家园 期待,对马来西亚华人的情况了解很少
家园 【原创】大门风情话一。

大马风情话(系列)

大马风情话是我于90年代投稿在星洲日报的一些文章。希望通过这些文章,能让大家对90年代的大马,尤其乡村小镇有点认识。

90年代,是个迅速变化的年代,许多传统道德价值在解体,公信正义荡然无存;投机倒把成为善于钻营者的金科玉律,人与人之间的诚信被功利取代;刻苦耐劳,坚韧奋斗的价值观念慢慢瓦解,忠厚老实,脚踏实地成为落后愚蠢。面对这样转变的时代,许多人开始迷失,对过去所追求的信仰开始动摇。尤其1989年的64事件,在华人社会的左派阵营内,造成很大的撕裂。有赞成的,有反对的;而更多的草根保持沉默,左派阵营就因此分化了。
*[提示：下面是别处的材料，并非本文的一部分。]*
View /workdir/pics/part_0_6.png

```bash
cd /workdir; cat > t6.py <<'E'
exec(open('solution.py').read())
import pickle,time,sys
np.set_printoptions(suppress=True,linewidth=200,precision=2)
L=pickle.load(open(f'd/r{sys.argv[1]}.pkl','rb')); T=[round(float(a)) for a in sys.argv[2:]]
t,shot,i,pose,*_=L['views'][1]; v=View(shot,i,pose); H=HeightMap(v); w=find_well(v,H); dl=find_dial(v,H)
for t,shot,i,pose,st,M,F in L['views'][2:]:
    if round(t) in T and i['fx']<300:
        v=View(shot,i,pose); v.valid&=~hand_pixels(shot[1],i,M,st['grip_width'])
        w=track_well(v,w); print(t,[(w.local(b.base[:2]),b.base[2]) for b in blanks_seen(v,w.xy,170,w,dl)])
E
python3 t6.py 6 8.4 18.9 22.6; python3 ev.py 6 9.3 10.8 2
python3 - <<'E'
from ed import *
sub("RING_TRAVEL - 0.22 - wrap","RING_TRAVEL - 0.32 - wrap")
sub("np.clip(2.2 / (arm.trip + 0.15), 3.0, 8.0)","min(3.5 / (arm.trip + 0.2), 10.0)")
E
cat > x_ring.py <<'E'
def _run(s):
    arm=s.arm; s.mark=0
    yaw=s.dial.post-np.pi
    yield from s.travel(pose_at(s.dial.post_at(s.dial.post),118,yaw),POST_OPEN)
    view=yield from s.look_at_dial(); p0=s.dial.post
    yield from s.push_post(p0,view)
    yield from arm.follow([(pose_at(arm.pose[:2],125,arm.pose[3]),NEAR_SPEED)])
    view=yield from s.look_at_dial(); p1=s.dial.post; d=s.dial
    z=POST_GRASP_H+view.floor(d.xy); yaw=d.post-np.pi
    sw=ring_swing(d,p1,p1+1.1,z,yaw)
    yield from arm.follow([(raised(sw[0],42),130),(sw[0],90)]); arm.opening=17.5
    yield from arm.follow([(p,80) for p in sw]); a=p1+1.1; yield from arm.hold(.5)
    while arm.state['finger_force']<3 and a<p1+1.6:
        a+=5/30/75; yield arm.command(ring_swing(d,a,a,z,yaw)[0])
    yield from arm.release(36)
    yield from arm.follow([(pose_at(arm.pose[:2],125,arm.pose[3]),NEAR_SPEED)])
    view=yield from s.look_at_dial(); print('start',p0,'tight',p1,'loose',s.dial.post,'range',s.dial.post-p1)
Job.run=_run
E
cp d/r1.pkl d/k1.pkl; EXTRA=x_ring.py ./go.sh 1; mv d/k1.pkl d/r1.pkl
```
(当初对理想执著追求的,开始动摇,怀疑自己的追求是否空洞乌有的?因此转向经济效益的追求,活跃在商场上,大放异彩,成了大富翁,走进了上流社会。陈凯希,当年左派的领军人物就是当中的佼佼者)

这段期间,写了这些文章,真是自己心中迷茫的写照。过后,保持沉默了,不再发牢骚,把迷茫的心情沉淀下来,从内心思考省思,多少年过去了,我并不后悔当年的执著和追求。只是在有生之年,是否能看到理想中的社会实现呢?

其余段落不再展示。